- Location of Milford, Missouri
- Coordinates: 37°35′11″N 94°09′29″W﻿ / ﻿37.58639°N 94.15806°W
- Country: United States
- State: Missouri
- County: Barton

Area
- • Total: 0.042 sq mi (0.11 km^{2})
- • Land: 0.042 sq mi (0.11 km^{2})
- • Water: 0 sq mi (0.00 km^{2})
- Elevation: 922 ft (281 m)

Population (2020)
- • Total: 24
- • Density: 574.4/sq mi (221.79/km^{2})
- Time zone: UTC-6 (Central (CST))
- • Summer (DST): UTC-5 (CDT)
- ZIP code: 64766
- Area code: 417
- FIPS code: 29-48098
- GNIS feature ID: 2399345

= Milford, Missouri =

Milford is a village in Barton County, Missouri, United States. The population was 24 at the 2020 census.

==History==
Milford was platted in 1869. The village was named after Charles Milford Wilcox, its founder. A post office was established at Milford in 1869.

==Geography==

According to the United States Census Bureau, the village has a total area of 0.04 sqmi, all land.

==Demographics==

Historical population
| Census | Pop. | Note | %± |
| 1890 | 145 |  | — |
| 1970 | 23 |  | — |
| 1980 | 67 |  | 191.3% |
| 1990 | 22 |  | −67.2% |
| 2000 | 52 |  | 136.4% |
| 2010 | 26 |  | −50.0% |
| 2020 | 24 |  | −7.7% |
U.S. Decennial Census

===2010 census===
As of the census of 2010, there were 26 people, 14 households, and 7 families living in the village. The population density was 650.0 PD/sqmi. There were 23 housing units at an average density of 575.0 /sqmi. The racial makeup of the village was 100.0% White.

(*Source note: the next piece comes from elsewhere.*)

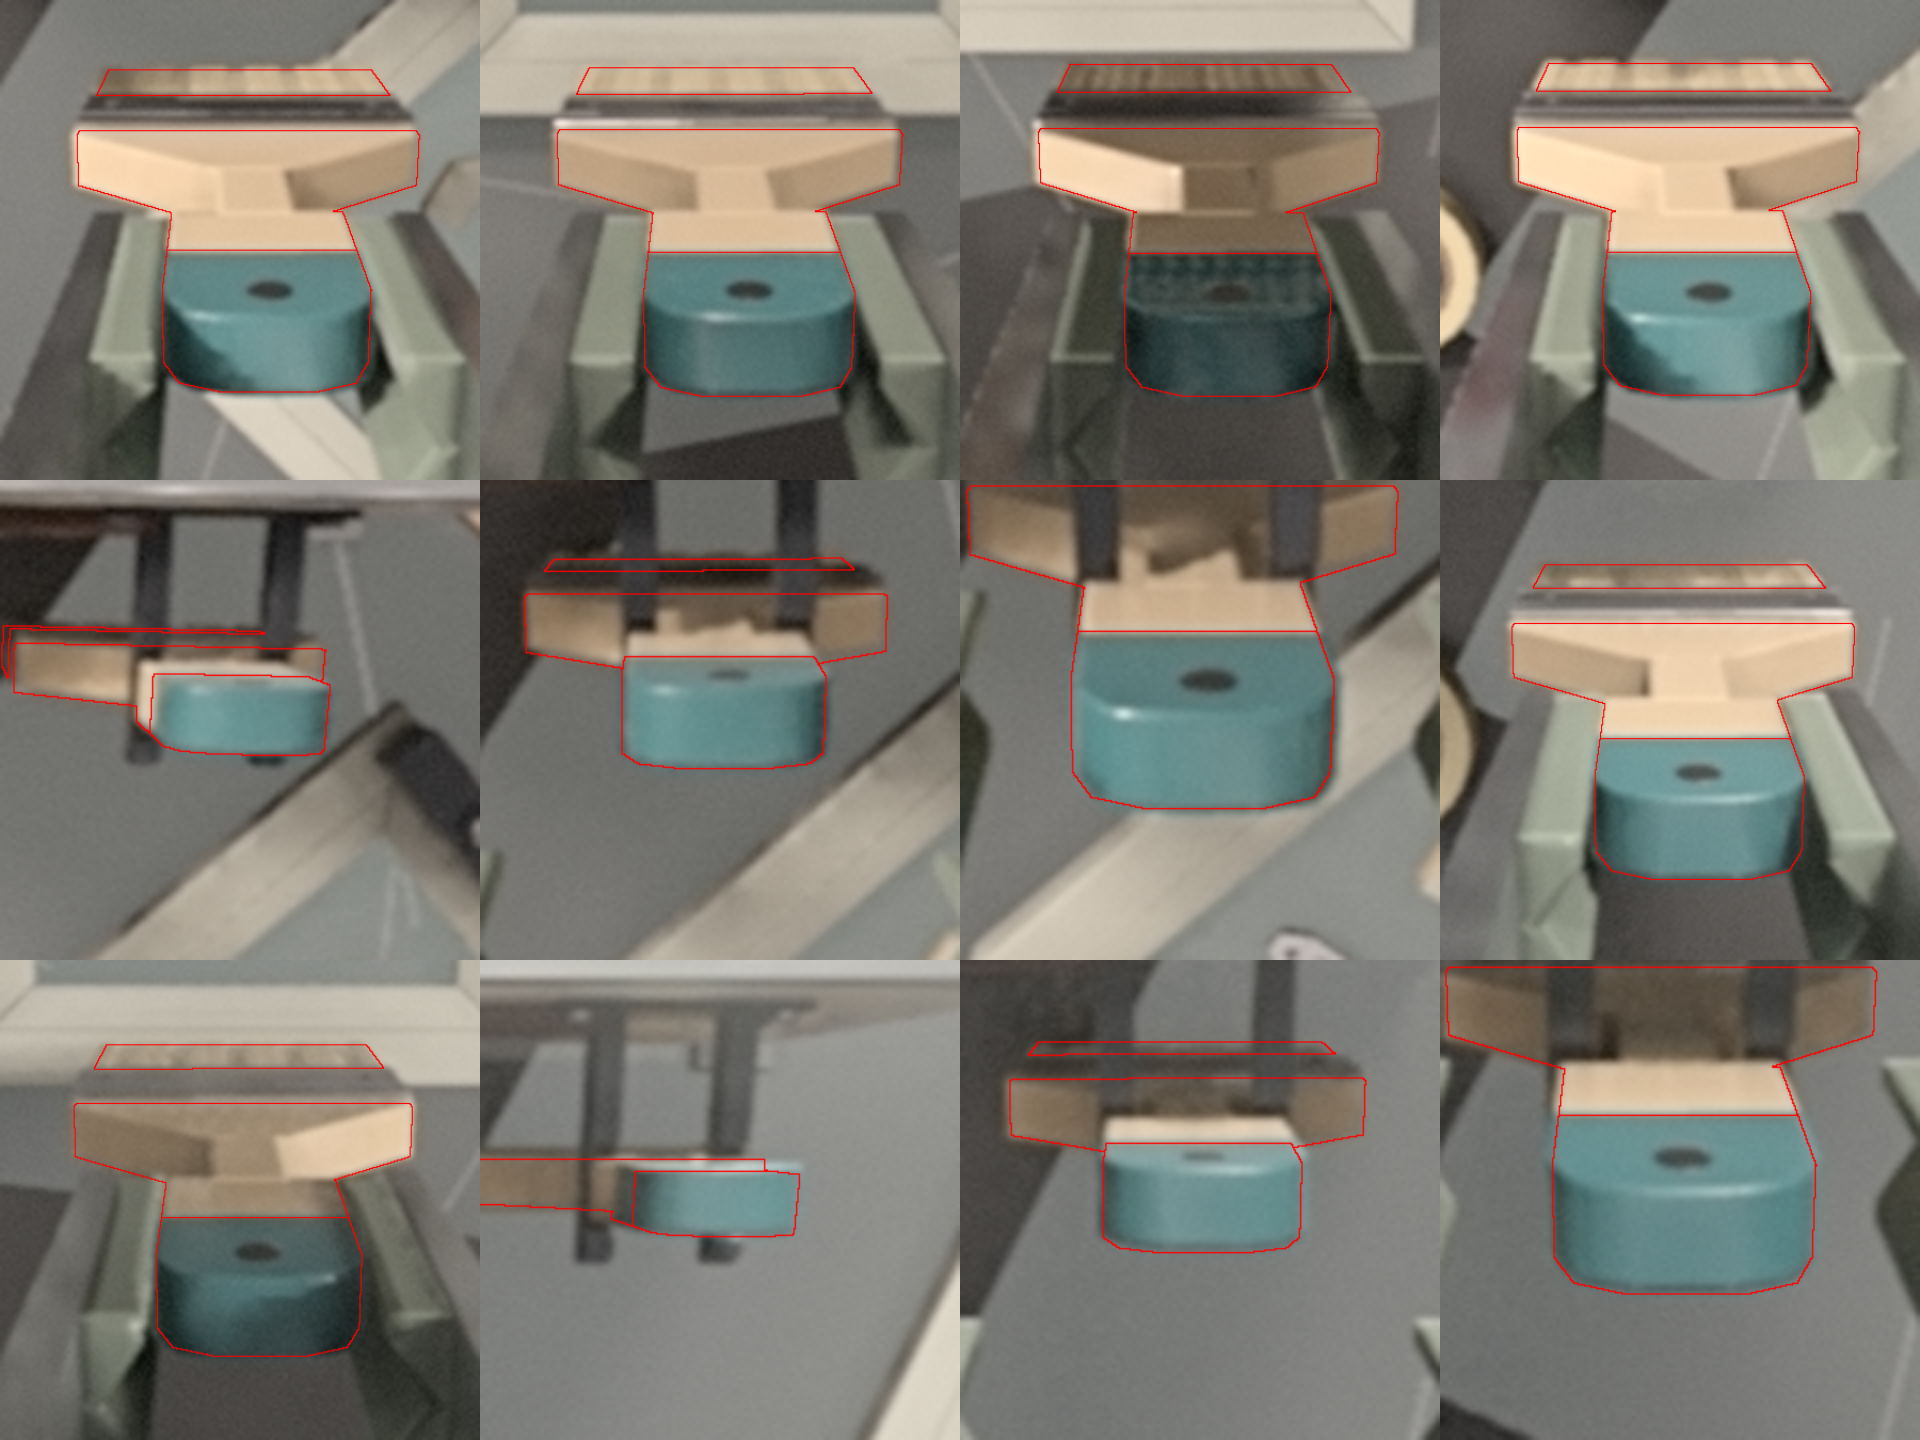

There were 14 households, of which 21.4% had children under the age of 18 living with them, 35.7% were married couples living together, 7.1% had a female householder with no husband present, 7.1% had a male householder with no wife present, and 50.0% were non-families. 50.0% of all households were made up of individuals, and 28.5% had someone living alone who was 65 years of age or older. The average household size was 1.86 and the average family size was 2.57.

The median age in the village was 55.5 years. 11.5% of residents were under the age of 18; 3.8% were between the ages of 18 and 24; 15.3% were from 25 to 44; 38.3% were from 45 to 64; and 30.8% were 65 years of age or older. The gender makeup of the village was 50.0% male and 50.0% female.

===2000 census===
As of the census of 2000, there were 52 people, 20 households, and 15 families living in the village. The population density was 1,288.2 PD/sqmi. There were 26 housing units at an average density of 644.1 /sqmi. The racial makeup of the village was 98.08% White, and 1.92% from two or more races.

There were 20 households, out of which 25.0% had children under the age of 18 living with them, 55.0% were married couples living together, 15.0% had a female householder with no husband present, and 25.0% were non-families. 15.0% of all households were made up of individuals, and 5.0% had someone living alone who was 65 years of age or older. The average household size was 2.60 and the average family size was 2.87.

In the village, the population was spread out, with 23.1% under the age of 18, 13.5% from 18 to 24, 23.1% from 25 to 44, 26.9% from 45 to 64, and 13.5% who were 65 years of age or older. The median age was 40 years. For every 100 females, there were 92.6 males. For every 100 females age 18 and over, there were 110.5 males.

The median income for a household in the village was $26,875, and the median income for a family was $19,167. Males had a median income of $22,917 versus $16,250 for females. The per capita income for the village was $12,303. There were 28.6% of families and 20.0% of the population living below the poverty line, including 33.3% of under eighteens and none of those over 64.